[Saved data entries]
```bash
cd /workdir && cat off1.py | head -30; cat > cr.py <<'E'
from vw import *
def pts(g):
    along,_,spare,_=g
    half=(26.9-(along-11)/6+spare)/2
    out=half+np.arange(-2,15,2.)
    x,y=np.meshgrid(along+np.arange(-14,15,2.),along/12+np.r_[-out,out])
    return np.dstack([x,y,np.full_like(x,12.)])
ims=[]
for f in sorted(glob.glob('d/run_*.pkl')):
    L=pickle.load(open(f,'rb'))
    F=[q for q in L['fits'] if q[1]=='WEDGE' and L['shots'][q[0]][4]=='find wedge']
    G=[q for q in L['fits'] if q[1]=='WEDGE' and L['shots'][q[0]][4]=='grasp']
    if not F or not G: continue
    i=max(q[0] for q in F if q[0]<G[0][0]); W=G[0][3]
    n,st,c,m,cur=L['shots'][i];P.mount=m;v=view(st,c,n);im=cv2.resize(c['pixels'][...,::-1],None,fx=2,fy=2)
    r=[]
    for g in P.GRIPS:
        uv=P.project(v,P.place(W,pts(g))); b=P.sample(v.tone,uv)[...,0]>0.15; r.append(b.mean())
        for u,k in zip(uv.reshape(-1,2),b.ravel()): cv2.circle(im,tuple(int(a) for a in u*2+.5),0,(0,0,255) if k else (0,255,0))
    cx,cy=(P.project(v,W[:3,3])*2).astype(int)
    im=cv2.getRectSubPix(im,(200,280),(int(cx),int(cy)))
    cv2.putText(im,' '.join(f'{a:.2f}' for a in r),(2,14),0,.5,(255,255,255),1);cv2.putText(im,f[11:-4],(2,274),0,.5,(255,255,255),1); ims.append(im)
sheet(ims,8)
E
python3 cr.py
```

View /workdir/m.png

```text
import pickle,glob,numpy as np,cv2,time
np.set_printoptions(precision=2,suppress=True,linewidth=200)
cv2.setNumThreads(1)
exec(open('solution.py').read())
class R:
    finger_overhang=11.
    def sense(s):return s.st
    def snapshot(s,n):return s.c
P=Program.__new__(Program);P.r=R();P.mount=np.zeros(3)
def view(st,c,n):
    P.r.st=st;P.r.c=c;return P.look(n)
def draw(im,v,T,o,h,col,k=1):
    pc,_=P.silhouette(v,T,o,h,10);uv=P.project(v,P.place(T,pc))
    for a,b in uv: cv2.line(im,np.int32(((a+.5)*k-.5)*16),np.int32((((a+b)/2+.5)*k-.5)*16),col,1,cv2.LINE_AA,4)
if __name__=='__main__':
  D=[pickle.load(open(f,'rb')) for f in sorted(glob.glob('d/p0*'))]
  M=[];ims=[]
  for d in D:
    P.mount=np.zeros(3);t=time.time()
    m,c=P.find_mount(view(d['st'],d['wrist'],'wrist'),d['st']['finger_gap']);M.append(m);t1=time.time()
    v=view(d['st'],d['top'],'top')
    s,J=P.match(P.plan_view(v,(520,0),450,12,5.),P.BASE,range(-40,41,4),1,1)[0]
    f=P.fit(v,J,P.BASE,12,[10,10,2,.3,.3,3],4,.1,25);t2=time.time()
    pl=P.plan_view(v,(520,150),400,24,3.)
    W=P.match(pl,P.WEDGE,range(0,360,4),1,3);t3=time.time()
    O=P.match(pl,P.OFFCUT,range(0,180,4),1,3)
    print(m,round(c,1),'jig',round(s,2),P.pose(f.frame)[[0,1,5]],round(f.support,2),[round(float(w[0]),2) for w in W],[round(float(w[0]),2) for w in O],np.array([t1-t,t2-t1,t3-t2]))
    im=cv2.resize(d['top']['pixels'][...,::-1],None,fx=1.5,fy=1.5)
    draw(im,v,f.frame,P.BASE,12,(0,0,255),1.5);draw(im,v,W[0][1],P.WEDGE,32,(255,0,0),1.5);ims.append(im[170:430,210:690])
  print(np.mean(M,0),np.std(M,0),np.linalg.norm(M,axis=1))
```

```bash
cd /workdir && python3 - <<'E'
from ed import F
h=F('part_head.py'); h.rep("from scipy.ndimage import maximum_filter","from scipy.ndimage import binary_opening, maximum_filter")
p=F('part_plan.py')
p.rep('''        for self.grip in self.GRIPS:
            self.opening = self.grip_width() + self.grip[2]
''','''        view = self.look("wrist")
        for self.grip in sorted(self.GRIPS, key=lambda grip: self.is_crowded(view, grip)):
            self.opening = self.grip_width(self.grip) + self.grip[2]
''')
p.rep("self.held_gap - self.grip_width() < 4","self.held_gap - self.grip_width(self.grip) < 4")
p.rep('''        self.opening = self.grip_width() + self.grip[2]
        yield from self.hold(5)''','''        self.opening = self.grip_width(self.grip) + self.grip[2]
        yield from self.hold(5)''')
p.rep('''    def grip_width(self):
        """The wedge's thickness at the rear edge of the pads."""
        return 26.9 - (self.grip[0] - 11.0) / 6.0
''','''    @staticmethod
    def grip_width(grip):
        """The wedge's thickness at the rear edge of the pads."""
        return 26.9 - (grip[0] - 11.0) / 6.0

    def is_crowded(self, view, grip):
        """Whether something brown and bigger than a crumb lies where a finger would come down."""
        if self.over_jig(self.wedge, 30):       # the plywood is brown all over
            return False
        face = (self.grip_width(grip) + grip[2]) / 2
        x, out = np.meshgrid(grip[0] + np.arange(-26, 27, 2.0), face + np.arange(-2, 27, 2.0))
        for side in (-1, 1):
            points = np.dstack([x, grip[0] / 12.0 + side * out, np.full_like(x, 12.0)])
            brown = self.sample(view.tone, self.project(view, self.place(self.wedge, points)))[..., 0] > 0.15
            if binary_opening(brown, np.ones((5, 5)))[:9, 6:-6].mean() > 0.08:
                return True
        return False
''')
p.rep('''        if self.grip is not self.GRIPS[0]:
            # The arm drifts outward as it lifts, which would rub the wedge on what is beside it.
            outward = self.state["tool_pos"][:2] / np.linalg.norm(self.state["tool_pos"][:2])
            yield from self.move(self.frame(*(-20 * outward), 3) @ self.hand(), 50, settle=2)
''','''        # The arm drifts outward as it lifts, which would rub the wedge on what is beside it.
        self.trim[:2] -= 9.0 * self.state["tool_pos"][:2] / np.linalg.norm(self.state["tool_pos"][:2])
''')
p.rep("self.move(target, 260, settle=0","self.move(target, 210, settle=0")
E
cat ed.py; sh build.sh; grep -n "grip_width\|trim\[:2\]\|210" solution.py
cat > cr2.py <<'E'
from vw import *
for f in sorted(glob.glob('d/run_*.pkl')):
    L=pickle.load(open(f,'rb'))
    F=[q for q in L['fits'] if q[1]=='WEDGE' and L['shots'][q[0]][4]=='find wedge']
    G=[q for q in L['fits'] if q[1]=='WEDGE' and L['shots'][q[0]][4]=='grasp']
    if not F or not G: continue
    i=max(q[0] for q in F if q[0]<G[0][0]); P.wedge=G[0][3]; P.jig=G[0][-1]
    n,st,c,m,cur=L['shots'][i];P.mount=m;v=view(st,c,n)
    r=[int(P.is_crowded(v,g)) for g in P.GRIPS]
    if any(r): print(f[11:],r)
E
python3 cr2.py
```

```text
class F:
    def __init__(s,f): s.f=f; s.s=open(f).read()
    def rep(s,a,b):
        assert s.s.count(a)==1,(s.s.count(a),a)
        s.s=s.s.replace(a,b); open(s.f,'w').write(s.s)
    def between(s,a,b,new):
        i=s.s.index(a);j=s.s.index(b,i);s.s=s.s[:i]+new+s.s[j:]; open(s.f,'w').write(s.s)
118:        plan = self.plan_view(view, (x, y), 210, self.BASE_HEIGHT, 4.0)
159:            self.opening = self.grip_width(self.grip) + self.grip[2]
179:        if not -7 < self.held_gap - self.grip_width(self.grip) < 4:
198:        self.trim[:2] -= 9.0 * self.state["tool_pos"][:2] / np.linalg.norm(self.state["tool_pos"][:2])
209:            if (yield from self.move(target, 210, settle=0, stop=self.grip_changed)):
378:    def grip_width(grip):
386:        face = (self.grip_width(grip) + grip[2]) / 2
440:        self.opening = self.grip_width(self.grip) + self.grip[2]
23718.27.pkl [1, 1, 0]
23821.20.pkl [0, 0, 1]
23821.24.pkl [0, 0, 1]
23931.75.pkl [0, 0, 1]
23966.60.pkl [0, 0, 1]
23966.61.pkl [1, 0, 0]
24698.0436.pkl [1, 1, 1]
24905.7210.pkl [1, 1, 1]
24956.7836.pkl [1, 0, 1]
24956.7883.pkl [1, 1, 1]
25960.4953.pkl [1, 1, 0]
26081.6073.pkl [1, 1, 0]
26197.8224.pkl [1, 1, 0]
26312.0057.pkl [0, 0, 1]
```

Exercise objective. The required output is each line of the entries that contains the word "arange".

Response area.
    out=half+np.arange(-2,15,2.)
    x,y=np.meshgrid(along+np.arange(-14,15,2.),along/12+np.r_[-out,out])
        x, out = np.meshgrid(grip[0] + np.arange(-26, 27, 2.0), face + np.arange(-2, 27, 2.0))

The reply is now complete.